TOKYO • Nomura Holdings Inc’s underperforming European business, which saw wider losses in the fiscal second quarter (2Q), may be about to face another reckoning.
CFO Takumi Kitamura told reporters in Tokyo yesterday that he intends to bring the European unit to “an appropriate size”, after those operations lost ¥11.6 billion (RM425.34 million) in the three months ended September.
Japan’s biggest brokerage posted a rare net loss, as revenue at the retail and wholesale businesses declined from a year earlier.
Dealing with Europe, where Nomura has struggled since buying Lehman Brothers Holdings Inc assets 10 years ago, is taking on added urgency as its mainstay domestic retail business flags.
The firm’s stronghold on its home market over the past decade had allowed CEO Koji Nagai, 59, to keep pursuing an overseas expansion despite the failure to produce sustained profits.
Nomura also lost money in the US in the quarter, though that was mainly due to a ¥19.8 billion expense booked as part of a payment to settle a mortgage bond probe stemming from activities before the 2008 financial crisis. Overall pretax losses from abroad totalled ¥32.2 billion, making it tough for Nagai to bring overseas operations back to profit for the full fiscal year.
Kitamura said the firm will continue to redistribute resources away from Europe to the Americas, where profitability is better. “We intend to bring our European businesses slightly to an appropriate size and achieve a balance in terms of manpower, resources and capital.”
Nomura cut hundreds of jobs in Europe in 2016, when it shut much of its stock-trading business. Earlier this year, it let go about 50 workers in London, including some senior traders and business heads.
“They’ve never really achieved their goal of meaningful expansions overseas,” said David Marshall, an analyst with CreditSights Inc in Singapore. “It’s inevitable to pull back from areas where they are not competitive nor have meaningful market share, and focus their resources on the areas that matter to them now.”

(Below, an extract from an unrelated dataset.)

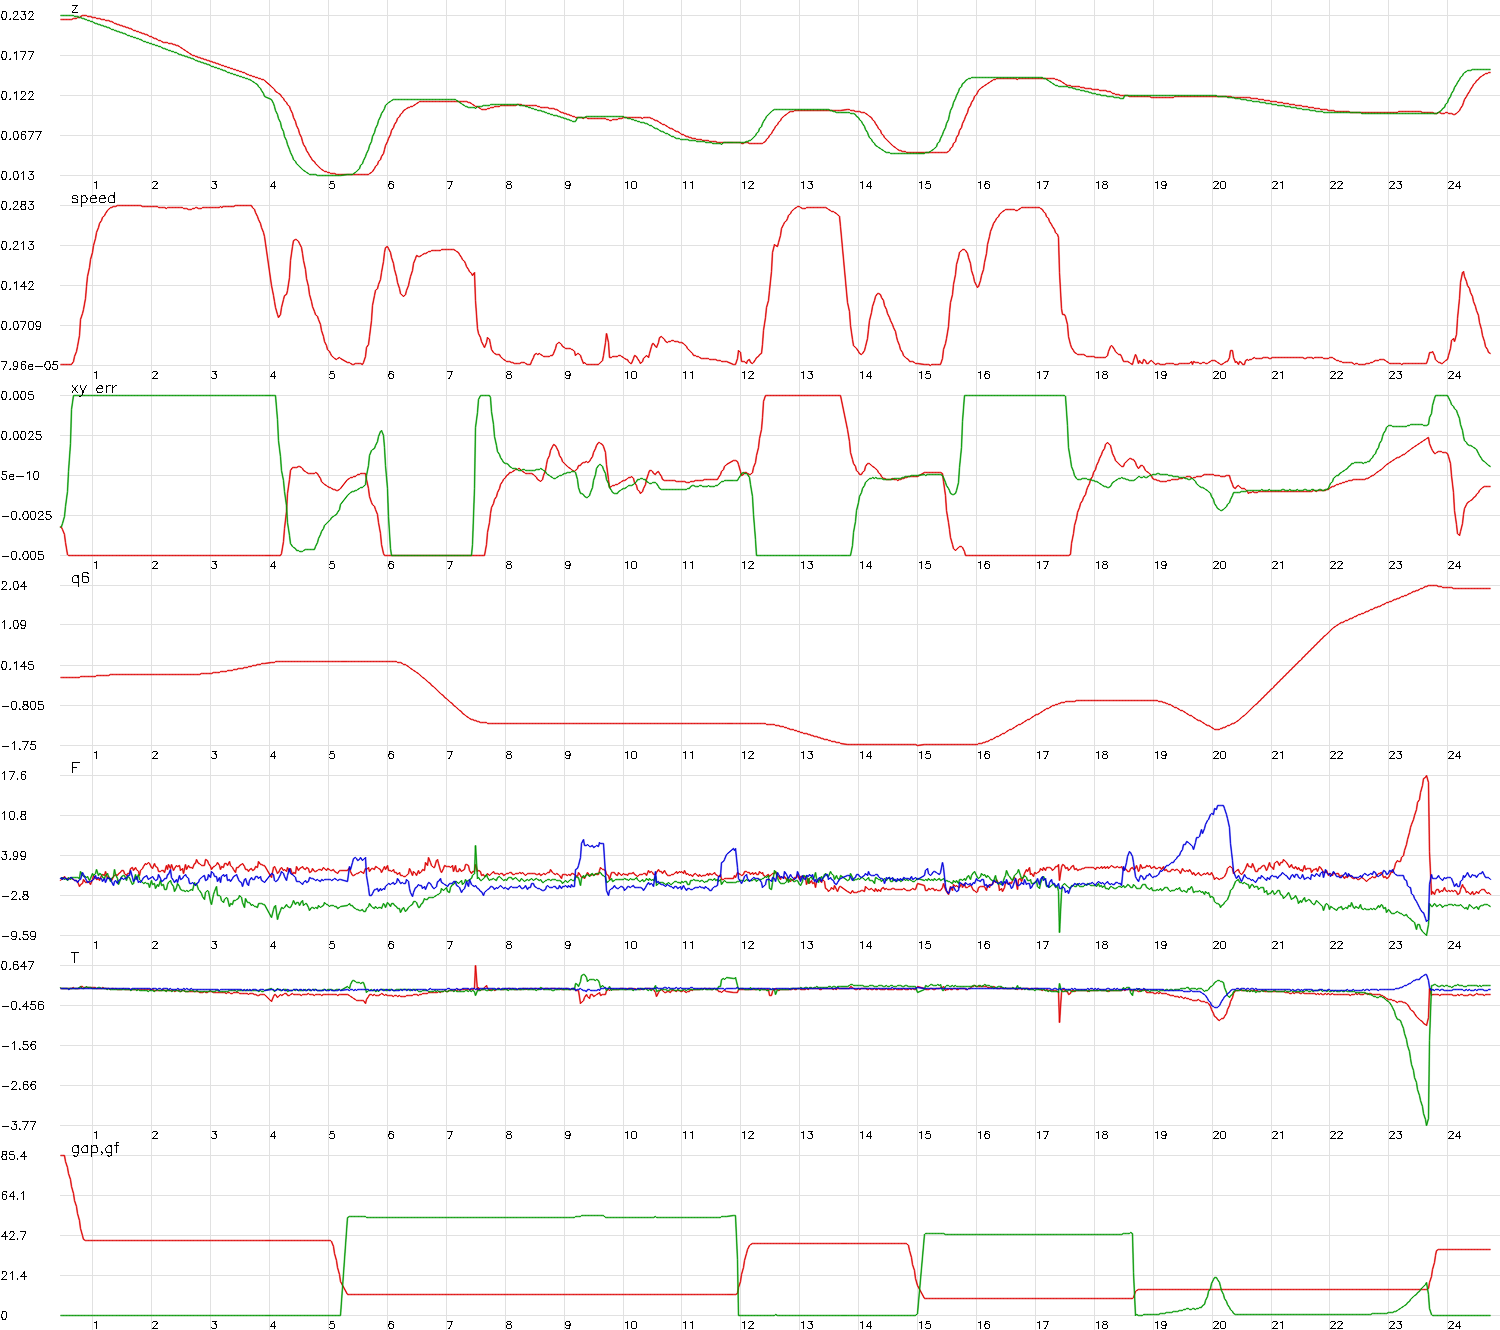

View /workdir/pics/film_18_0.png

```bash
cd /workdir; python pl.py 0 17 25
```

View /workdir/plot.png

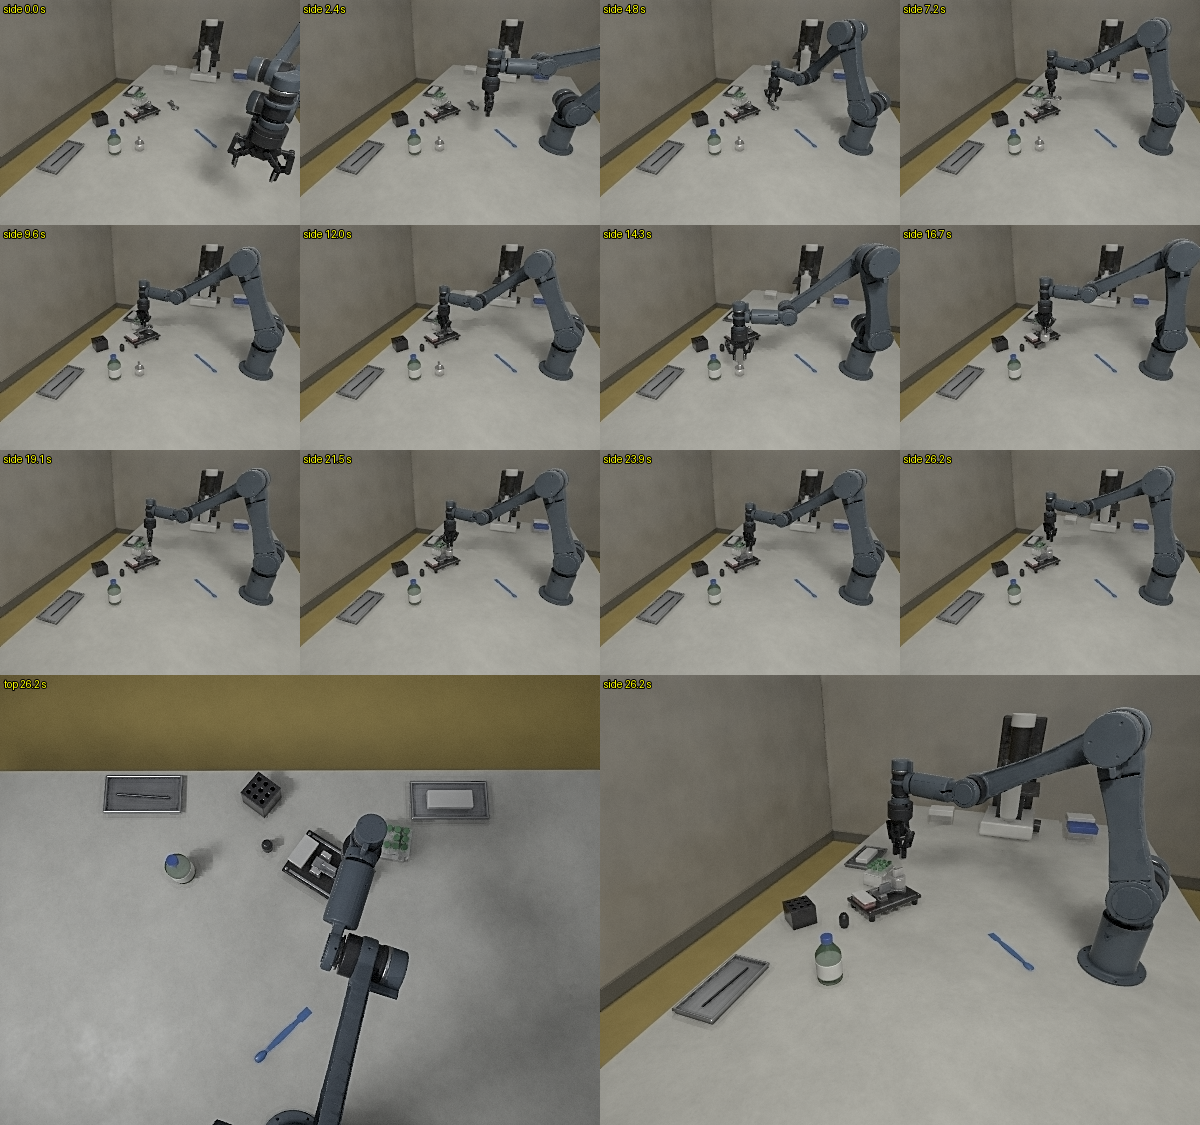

Shares of Nomura closed 3.5% higher before the results. The stock has slid 18% this year, more than the benchmark Topix Index’s 9.4% drop.
Nomura’s overall net loss totalled ¥11.2 billion, marking the 2Q of red ink in the past seven years. Retail investor sentiment weakened from the previous quarter, Nomura said, even as Japanese stocks rebounded in the period. Prospects for the business may worsen as this month’s global equity sell-off risks damping confidence further.
On the wholesale front, one bright sign was a pickup in Japanese fixed-income trading after the central bank’s policy tweaks revived activity.
Revenue fell 3% from a year earlier to ¥448.4 billion, trading profit dropped 14%, brokerage commissions slid 12% and investment banking fees declined 30%.